Final answer:
To solve the problem, use the compound interest formula to find the number of years. Then, use the same formula to find the amount and subtract the initial investments to find the total interest earned.
Step-by-step explanation:
To solve this problem, we can use the formula for compound interest:
A = P(1 + r/n)^(nt)
Where:
- A is the final amount
- P is the principal amount (the initial investment)
- r is the annual interest rate (as a decimal)
- n is the number of times that interest is compounded per year
- t is the number of years
In this case, Gary invested $1,000 and each year he deposited an additional $1,000. The balance after some years was $4,525.64. We need to find the value of t, the number of years. We can rearrange the formula to solve for t:
t = log(A/P) / log(1 + r/n)
Substituting the given values, we have:
t = log(4525.64/1000) / log(1 + 0.05/1)
Using a calculator, the value of t is approximately 4.999 years. This means the money was in the account for about 5 years.
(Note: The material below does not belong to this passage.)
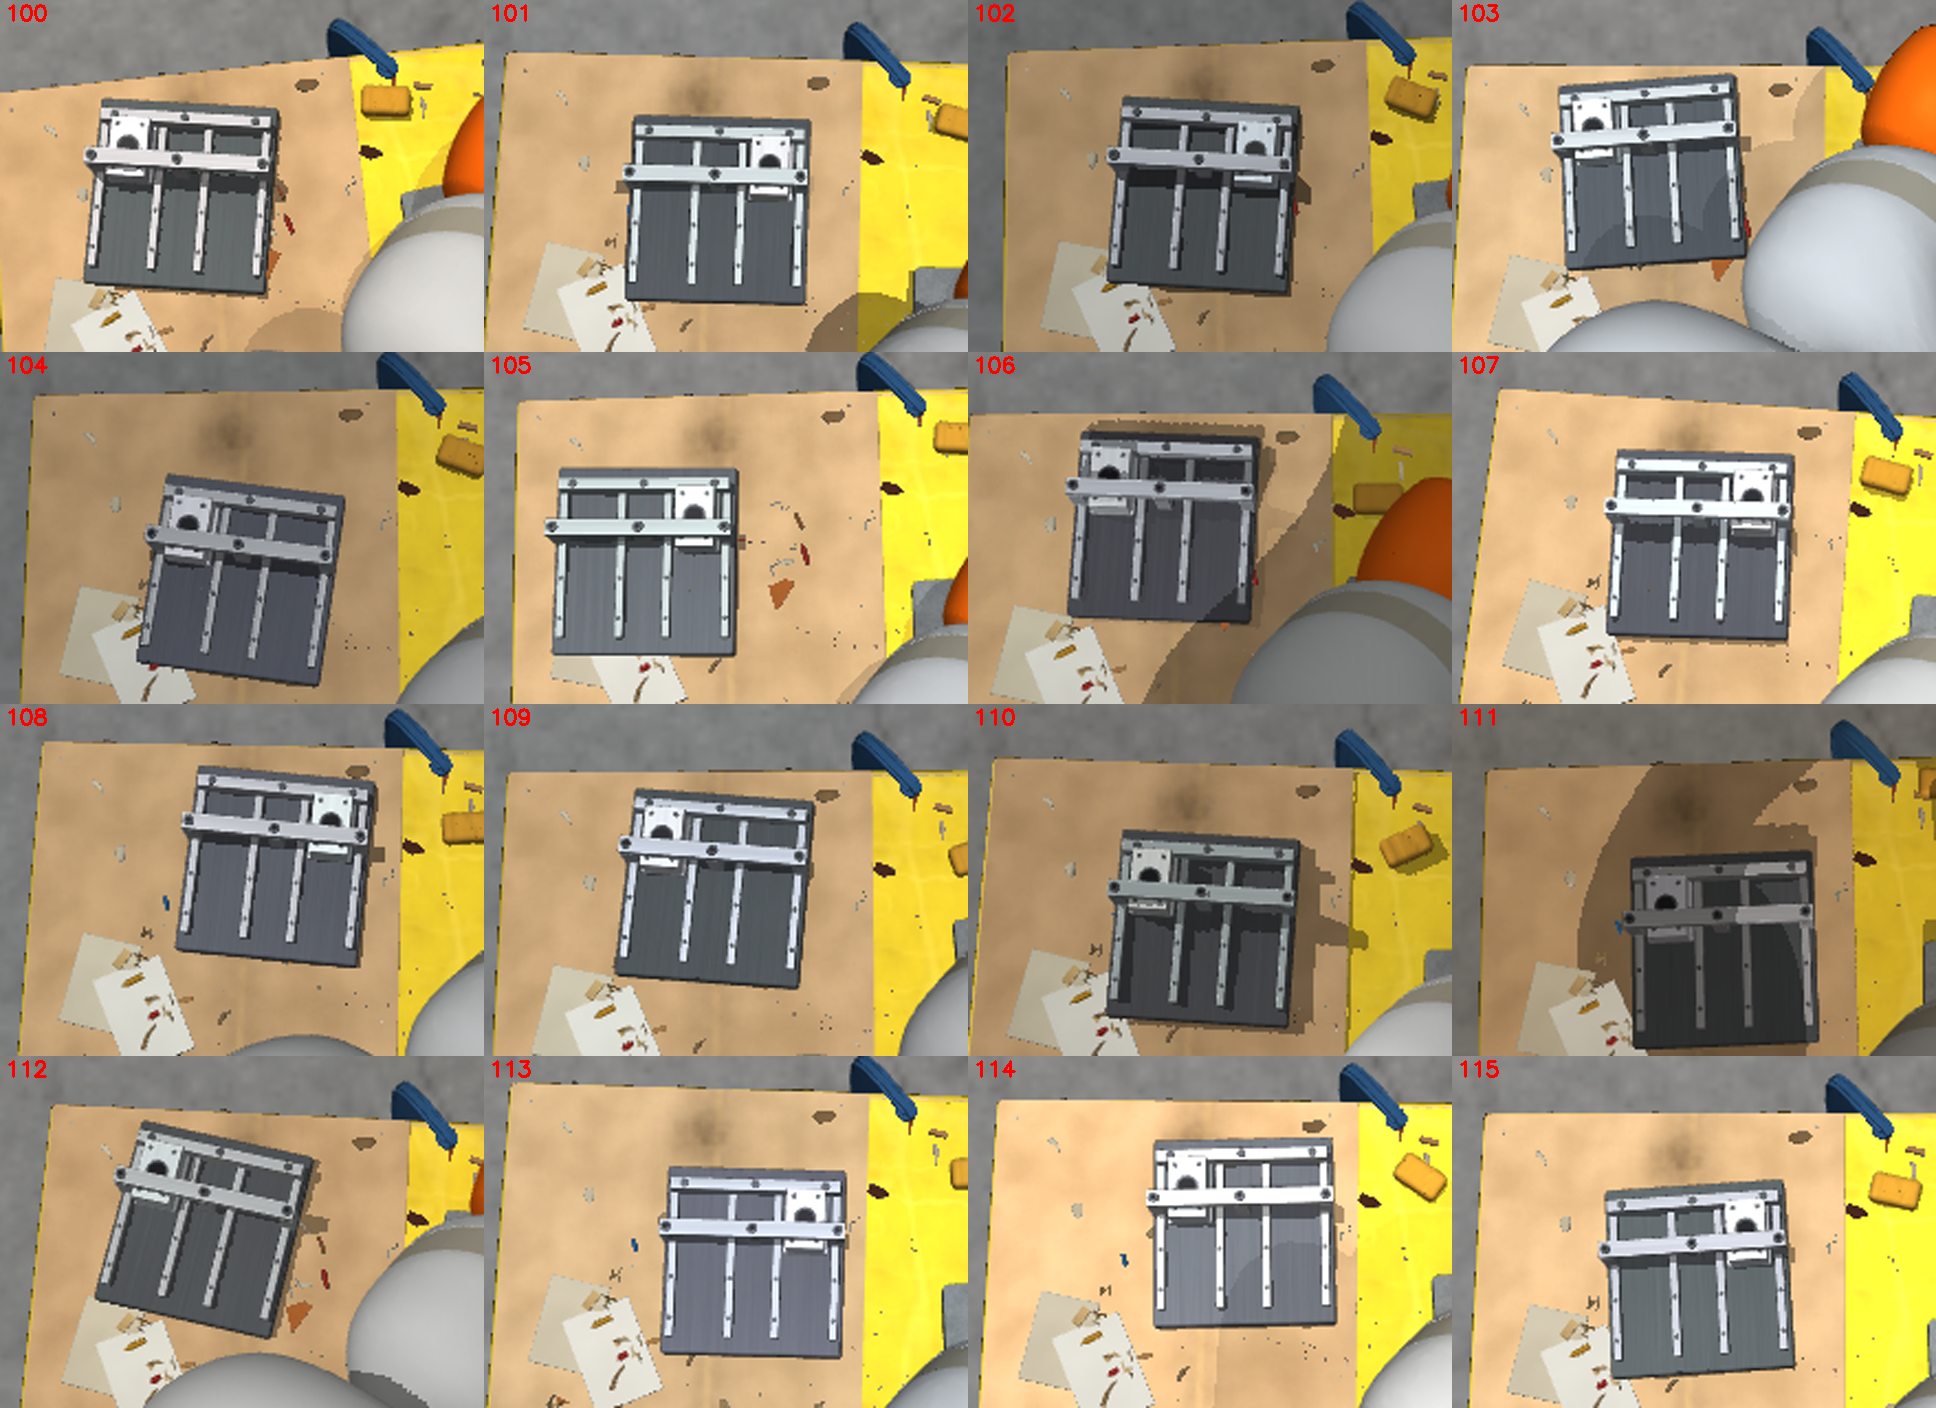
To find out how much interest Gary would earn if he invests $10,000 and deposits $10,000 into the account each year for the same amount of time, we can use the same formula. Substituting the new values, we have:
A = 10000(1 + 0.05/1)^(1*5) + 10000(1 + 0.05/1)^(2*5) + ... + 10000(1 + 0.05/1)^(5*5)
Simplifying this expression using a calculator will give you the total amount, and subtracting the initial investments will give you the total interest earned.